Bernard, on the other hand, believes that his faith is meant to save him. He has always understood his faith through his attraction to women, which has gotten him expelled from one religious community after another. But his lack of personal discipline leads him to believe that Catholicism might be his path to order and coherence. He can use it—along with the women in his life—to discipline his otherwise erratic art.
But Frances sees through him. When he sends her the proofs of his book of poems, she writes to her friend Claire, “Although Christ is all over these poems, hidden in historical figures, alluded to, quoted, and then expanded on as a way to reach Bernard’s impressive imagery, Christ is not really in these poems. He is too on the surface of them to be actually moving within them.”
Frances and Bernard discuss faith frankly, attempt going to church together, talk about prayer and doubt and theology in rich terms, but somehow the reader knows, without anything being said, that this book does not have a pietistic bone in its body. Faith is an interlocutor. It is perhaps a ground for the two writers to walk on together. But it does not make any human dilemma easier to solve.
As Bernard falls in love with Frances and gradually compels her to love him, he also grows steadily more mentally ill. During his first manic episode, he comes into a church where Frances is praying. He announces loudly, “Today is the day of Frances Reardon, orphaned child of Brigid’s isle, patron saint of frigid knees. Of unmet wishes, of idées fixes, of withering eyes, of docile guise.” Soon after, he begins to throw prayer books at other parishioners.

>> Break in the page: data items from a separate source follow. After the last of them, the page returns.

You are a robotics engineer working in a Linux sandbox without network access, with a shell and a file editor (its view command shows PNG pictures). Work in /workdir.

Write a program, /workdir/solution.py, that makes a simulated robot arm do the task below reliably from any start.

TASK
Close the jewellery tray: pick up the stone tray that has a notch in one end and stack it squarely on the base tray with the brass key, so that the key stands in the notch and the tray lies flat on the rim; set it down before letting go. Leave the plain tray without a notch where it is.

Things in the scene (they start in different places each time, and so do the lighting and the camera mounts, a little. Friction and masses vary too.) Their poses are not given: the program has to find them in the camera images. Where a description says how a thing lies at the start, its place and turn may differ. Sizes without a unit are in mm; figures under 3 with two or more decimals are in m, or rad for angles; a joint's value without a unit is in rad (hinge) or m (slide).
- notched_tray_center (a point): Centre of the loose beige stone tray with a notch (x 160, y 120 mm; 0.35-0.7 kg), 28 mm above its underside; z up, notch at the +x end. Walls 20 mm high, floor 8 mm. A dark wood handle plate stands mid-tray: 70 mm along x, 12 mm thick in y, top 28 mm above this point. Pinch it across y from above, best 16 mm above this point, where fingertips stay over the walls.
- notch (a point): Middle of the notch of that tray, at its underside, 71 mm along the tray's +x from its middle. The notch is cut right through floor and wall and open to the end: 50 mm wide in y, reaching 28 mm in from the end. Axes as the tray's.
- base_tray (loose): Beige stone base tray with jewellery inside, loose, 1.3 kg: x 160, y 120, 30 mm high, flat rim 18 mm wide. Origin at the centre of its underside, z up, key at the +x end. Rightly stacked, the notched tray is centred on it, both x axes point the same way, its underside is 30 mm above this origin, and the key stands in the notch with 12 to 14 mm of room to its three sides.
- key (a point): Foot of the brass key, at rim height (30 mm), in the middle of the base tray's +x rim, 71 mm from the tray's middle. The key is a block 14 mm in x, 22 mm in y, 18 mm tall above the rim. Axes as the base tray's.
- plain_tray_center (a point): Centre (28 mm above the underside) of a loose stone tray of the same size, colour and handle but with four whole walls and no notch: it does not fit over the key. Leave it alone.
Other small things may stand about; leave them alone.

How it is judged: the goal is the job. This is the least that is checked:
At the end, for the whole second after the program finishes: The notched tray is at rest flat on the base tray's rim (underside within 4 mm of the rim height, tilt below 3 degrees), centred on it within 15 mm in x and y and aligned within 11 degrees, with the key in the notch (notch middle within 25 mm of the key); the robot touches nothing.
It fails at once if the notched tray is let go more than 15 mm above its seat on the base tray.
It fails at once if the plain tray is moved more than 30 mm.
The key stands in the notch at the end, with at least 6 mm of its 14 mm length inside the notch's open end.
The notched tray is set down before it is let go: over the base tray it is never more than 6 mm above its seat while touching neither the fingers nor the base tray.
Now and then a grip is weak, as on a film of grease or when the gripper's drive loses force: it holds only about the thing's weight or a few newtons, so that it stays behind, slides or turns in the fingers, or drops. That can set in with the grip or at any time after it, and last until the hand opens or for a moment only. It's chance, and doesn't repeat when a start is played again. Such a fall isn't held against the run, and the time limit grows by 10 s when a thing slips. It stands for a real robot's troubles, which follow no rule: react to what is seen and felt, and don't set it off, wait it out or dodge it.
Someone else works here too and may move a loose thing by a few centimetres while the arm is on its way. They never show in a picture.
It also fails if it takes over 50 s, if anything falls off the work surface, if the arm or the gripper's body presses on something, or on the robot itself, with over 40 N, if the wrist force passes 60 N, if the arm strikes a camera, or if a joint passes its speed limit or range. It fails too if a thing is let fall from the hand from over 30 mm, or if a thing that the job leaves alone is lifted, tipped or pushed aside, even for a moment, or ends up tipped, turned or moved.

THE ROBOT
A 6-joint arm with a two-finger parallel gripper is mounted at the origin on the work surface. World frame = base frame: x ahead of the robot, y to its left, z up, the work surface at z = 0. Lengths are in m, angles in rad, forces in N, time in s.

Frances writes in the aftermath:
Maybe you should leave off the Augustine and turn again to Kierkegaard and Dostoevsky. Those two writers I think come closest to giving us the best modern articulation of what it means to struggle with what we have been charged with. They are poets of the agony that is doubt and of the burden that is conscience.
Despite the richness of its theological content—the challenges, doubts and agonies of faith—the book seeks secular solutions to religious struggles. Faith is more of an obstacle for both Bernard and Frances than it is a way forward. Romantic love and writerly ambition provide a greater sense of redemption than faith, which seems only to stir things up, create unanswerable dilemmas and cause the characters to live too much in their imaginations and not enough on the ground.
Both Bernard and Frances struggle with Simone Weil’s statement, “To accept that [people] are other than the creatures of our imagination is to imitate the renunciation of God. I am also other than what I imagine myself to be. To know this is forgiveness.” Frances and Bernard create each other as pieces of their imaginations. They also create God as pieces of their imaginations and struggle when their visions cannot meet their realities. They eventually, but perhaps not ultimately, take refuge in the more tangible presence of romantic partners and writing prizes. But the book is delightful for the questions it raises and for the perfectly rendered voices of its characters. We listen in on an intimate conversation that has implications far beyond its own boundaries.